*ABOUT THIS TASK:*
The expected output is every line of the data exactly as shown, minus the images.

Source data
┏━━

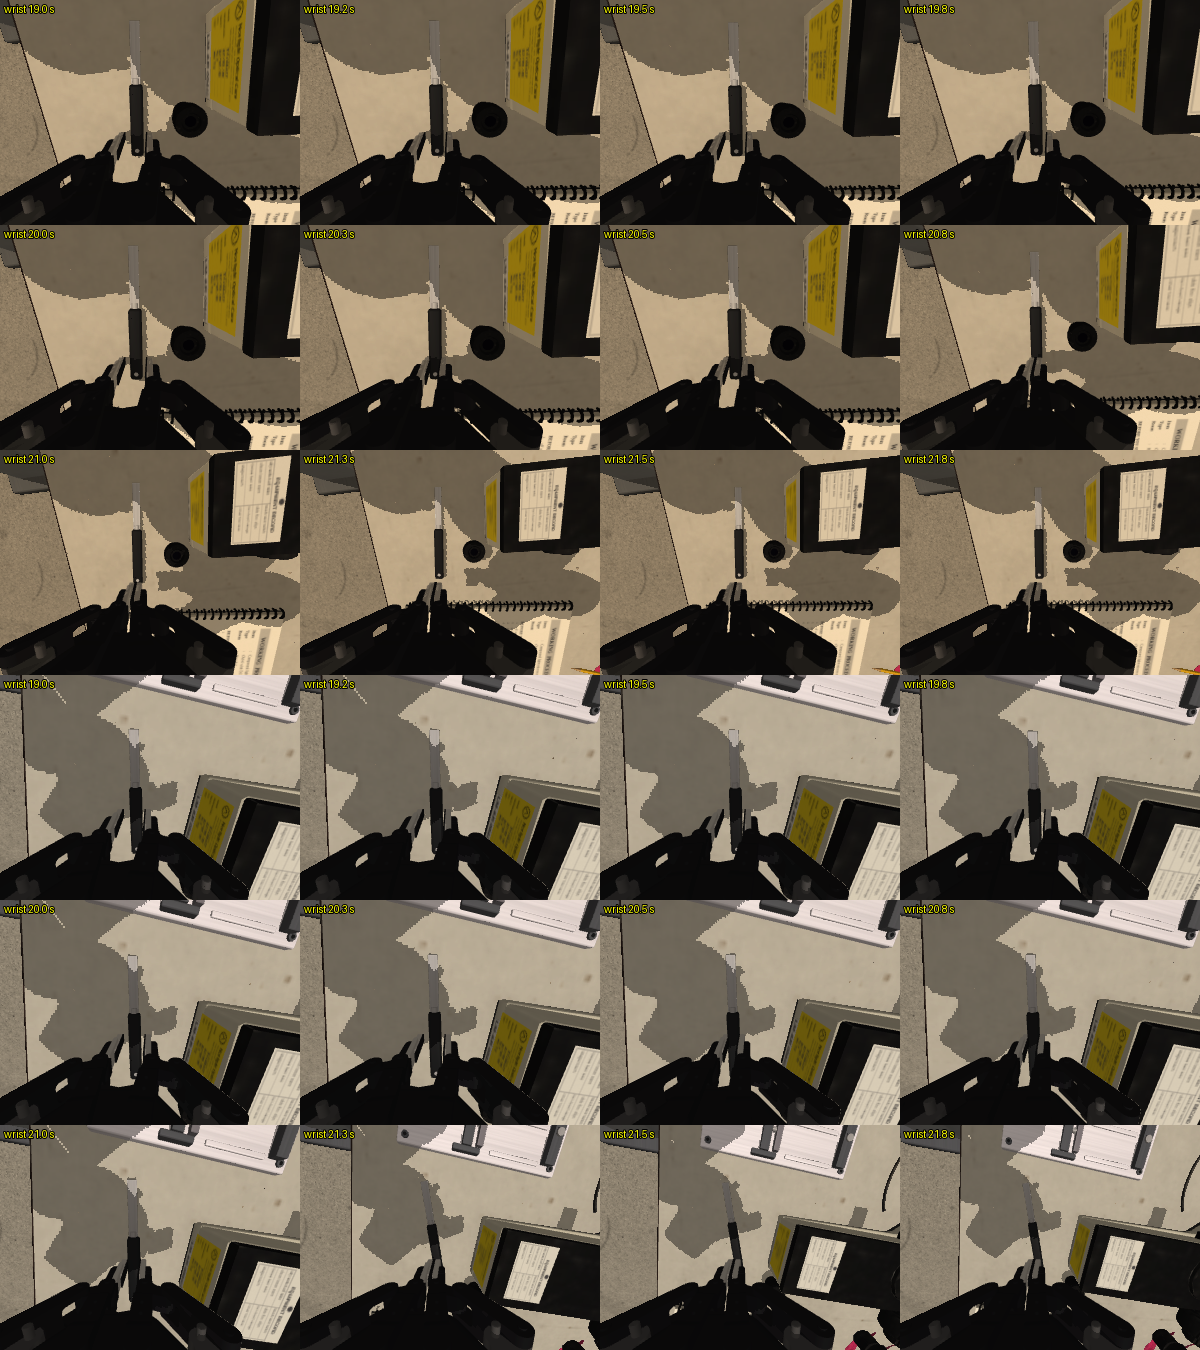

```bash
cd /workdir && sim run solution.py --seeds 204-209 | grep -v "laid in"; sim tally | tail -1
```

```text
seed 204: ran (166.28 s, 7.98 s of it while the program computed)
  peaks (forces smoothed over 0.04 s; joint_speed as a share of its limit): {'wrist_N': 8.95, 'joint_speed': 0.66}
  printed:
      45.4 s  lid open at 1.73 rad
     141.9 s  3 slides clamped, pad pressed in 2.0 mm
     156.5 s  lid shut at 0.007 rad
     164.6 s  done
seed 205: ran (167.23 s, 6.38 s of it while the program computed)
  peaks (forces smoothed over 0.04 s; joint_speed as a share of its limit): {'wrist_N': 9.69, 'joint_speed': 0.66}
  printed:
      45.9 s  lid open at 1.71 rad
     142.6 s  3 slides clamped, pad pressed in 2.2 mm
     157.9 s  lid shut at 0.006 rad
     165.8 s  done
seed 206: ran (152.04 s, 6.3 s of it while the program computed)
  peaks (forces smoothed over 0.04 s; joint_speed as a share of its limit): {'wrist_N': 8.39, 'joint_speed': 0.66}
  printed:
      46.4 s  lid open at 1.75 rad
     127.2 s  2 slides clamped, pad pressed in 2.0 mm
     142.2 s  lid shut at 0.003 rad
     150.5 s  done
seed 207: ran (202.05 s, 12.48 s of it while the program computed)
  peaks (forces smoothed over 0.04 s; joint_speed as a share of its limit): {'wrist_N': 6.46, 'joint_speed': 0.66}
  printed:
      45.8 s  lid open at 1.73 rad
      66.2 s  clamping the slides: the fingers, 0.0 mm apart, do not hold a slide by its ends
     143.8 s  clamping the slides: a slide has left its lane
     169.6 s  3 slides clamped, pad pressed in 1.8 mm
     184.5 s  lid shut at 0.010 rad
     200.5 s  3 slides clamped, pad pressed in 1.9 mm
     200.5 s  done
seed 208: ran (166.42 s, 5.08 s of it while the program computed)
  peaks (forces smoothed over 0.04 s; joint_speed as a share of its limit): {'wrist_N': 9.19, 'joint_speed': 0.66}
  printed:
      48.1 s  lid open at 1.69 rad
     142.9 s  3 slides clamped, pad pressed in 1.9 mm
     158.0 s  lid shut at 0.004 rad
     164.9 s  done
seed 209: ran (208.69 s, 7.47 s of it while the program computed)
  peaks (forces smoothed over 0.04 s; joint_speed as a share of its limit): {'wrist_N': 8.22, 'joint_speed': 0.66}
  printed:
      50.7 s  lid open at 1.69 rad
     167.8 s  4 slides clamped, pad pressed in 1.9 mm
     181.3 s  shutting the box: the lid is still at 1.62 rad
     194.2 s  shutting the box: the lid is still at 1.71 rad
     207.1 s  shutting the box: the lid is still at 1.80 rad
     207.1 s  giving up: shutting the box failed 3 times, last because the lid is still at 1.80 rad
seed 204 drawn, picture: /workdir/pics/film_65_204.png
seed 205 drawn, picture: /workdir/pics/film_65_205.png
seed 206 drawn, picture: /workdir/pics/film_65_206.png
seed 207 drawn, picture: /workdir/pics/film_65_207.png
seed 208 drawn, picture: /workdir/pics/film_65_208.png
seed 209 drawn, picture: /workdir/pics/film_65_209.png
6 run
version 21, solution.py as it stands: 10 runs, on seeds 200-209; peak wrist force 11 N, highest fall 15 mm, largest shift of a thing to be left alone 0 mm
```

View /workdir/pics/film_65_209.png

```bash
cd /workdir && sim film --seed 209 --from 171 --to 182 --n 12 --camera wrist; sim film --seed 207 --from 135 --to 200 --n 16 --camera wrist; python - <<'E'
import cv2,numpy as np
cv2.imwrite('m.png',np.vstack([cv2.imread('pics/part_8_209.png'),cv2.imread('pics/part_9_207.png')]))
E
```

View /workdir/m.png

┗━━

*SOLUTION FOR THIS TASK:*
```bash
cd /workdir && sim run solution.py --seeds 204-209 | grep -v "laid in"; sim tally | tail -1
```

```text
seed 204: ran (166.28 s, 7.98 s of it while the program computed)
  peaks (forces smoothed over 0.04 s; joint_speed as a share of its limit): {'wrist_N': 8.95, 'joint_speed': 0.66}
  printed:
      45.4 s  lid open at 1.73 rad
     141.9 s  3 slides clamped, pad pressed in 2.0 mm
     156.5 s  lid shut at 0.007 rad
     164.6 s  done
seed 205: ran (167.23 s, 6.38 s of it while the program computed)
  peaks (forces smoothed over 0.04 s; joint_speed as a share of its limit): {'wrist_N': 9.69, 'joint_speed': 0.66}
  printed:
      45.9 s  lid open at 1.71 rad
     142.6 s  3 slides clamped, pad pressed in 2.2 mm
     157.9 s  lid shut at 0.006 rad
     165.8 s  done
seed 206: ran (152.04 s, 6.3 s of it while the program computed)
  peaks (forces smoothed over 0.04 s; joint_speed as a share of its limit): {'wrist_N': 8.39, 'joint_speed': 0.66}
  printed:
      46.4 s  lid open at 1.75 rad
     127.2 s  2 slides clamped, pad pressed in 2.0 mm
     142.2 s  lid shut at 0.003 rad
     150.5 s  done
seed 207: ran (202.05 s, 12.48 s of it while the program computed)
  peaks (forces smoothed over 0.04 s; joint_speed as a share of its limit): {'wrist_N': 6.46, 'joint_speed': 0.66}
  printed:
      45.8 s  lid open at 1.73 rad
      66.2 s  clamping the slides: the fingers, 0.0 mm apart, do not hold a slide by its ends
     143.8 s  clamping the slides: a slide has left its lane
     169.6 s  3 slides clamped, pad pressed in 1.8 mm
     184.5 s  lid shut at 0.010 rad
     200.5 s  3 slides clamped, pad pressed in 1.9 mm
     200.5 s  done
seed 208: ran (166.42 s, 5.08 s of it while the program computed)
  peaks (forces smoothed over 0.04 s; joint_speed as a share of its limit): {'wrist_N': 9.19, 'joint_speed': 0.66}
  printed:
      48.1 s  lid open at 1.69 rad
     142.9 s  3 slides clamped, pad pressed in 1.9 mm
     158.0 s  lid shut at 0.004 rad
     164.9 s  done
seed 209: ran (208.69 s, 7.47 s of it while the program computed)
  peaks (forces smoothed over 0.04 s; joint_speed as a share of its limit): {'wrist_N': 8.22, 'joint_speed': 0.66}
  printed:
      50.7 s  lid open at 1.69 rad
     167.8 s  4 slides clamped, pad pressed in 1.9 mm
     181.3 s  shutting the box: the lid is still at 1.62 rad
     194.2 s  shutting the box: the lid is still at 1.71 rad
     207.1 s  shutting the box: the lid is still at 1.80 rad
     207.1 s  giving up: shutting the box failed 3 times, last because the lid is still at 1.80 rad
seed 204 drawn, picture: /workdir/pics/film_65_204.png
seed 205 drawn, picture: /workdir/pics/film_65_205.png
seed 206 drawn, picture: /workdir/pics/film_65_206.png
seed 207 drawn, picture: /workdir/pics/film_65_207.png
seed 208 drawn, picture: /workdir/pics/film_65_208.png
seed 209 drawn, picture: /workdir/pics/film_65_209.png
6 run
version 21, solution.py as it stands: 10 runs, on seeds 200-209; peak wrist force 11 N, highest fall 15 mm, largest shift of a thing to be left alone 0 mm
```

View /workdir/pics/film_65_209.png

```bash
cd /workdir && sim film --seed 209 --from 171 --to 182 --n 12 --camera wrist; sim film --seed 207 --from 135 --to 200 --n 16 --camera wrist; python - <<'E'
import cv2,numpy as np
cv2.imwrite('m.png',np.vstack([cv2.imread('pics/part_8_209.png'),cv2.imread('pics/part_9_207.png')]))
E
```

View /workdir/m.png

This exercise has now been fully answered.